Ba ra Tall

Et si on en parlait… Bara Tall concède un « Ndéwénal » à ses employés

A la veille de la Tabaski, le promoteur du  journal « Populaire » aurait quand même consenti un geste à l’endroit de ses employés. A la place du rappel de salaires  tant attendu (une trentaine de mois) que ces derniers attendaient, il aurait allongé quelques 13 millions de frs, pour  faire face aux dépenses urgentes de la Tabaski.

Il ne faut pas  se méprendre, cependant. .Pour la soixantaine  d’employés qui émargent au Populaire à ses différents départements, cette somme ne représente rien du tout. Juste une goute d’eau dans l’océan.

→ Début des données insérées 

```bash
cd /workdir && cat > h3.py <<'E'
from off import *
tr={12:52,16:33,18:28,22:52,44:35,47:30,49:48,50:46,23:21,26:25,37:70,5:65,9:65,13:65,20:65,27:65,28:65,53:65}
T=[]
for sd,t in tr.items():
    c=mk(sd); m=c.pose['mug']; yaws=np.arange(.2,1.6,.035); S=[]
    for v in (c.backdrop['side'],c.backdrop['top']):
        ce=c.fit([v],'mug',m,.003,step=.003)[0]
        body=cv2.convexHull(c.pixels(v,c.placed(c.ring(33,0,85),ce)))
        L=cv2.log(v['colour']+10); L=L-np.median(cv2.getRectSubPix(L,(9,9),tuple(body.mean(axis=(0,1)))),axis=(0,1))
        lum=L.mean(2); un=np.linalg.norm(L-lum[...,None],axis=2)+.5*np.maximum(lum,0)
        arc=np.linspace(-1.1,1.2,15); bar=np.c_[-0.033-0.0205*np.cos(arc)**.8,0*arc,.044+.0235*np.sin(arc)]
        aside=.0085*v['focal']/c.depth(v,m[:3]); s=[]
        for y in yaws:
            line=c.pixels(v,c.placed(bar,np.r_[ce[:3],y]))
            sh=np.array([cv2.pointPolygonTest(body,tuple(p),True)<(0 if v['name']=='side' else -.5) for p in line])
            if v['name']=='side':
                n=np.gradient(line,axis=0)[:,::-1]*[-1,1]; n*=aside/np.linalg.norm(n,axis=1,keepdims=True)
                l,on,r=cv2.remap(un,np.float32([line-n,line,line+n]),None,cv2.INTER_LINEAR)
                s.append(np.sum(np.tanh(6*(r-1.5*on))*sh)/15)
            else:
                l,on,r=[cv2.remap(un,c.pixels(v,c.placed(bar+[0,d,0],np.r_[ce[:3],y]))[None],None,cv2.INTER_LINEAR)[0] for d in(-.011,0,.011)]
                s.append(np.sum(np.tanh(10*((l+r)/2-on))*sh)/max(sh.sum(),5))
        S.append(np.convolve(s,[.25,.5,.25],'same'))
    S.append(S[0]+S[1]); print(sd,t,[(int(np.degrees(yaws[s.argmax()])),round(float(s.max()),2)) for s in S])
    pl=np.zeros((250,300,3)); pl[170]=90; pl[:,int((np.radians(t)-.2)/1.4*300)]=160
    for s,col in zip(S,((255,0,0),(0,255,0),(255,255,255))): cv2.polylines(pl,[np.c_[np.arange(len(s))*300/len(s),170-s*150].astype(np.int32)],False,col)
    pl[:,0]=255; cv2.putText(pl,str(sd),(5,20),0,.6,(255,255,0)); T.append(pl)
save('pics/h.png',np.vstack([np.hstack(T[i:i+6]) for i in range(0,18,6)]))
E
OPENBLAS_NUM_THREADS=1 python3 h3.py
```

Le patron  leur doit en effet près  de  300 millions de frs d’arriérés de salaires à propos desquels, chacun d’ eux s’est déjà engagé par écrit,  à renoncer à  25% de ce qu’ on lui doit, rien  que pour permettre à la maison de retrouver sa santé.

Malgré tout,  ce  qu’ils ont perçu hier, ne constitue même pas la rémunération  d’un mois de travail.

Comment se partager ces miettes, au prorata ? Questions pour un champion ! Car les employés de l’imprimerie et du journal  ont du certainement passer le reste de la soirée à faire des calculs pour savoir ce que chacun d’ entre eux  pouvait ramener à la maison.   A défaut d’être au moins payé le mois d’Aout, avec plus ou moins, une avance de Tabaski !

Mais pourquoi des patrons de presse comme Bara Tall éprouvent ils  toutes les peines du monde  à payer leurs employés, alors que leur situation financière est devenue plus reluisante, avec  la presque totalité de leurs créances recouvrées ?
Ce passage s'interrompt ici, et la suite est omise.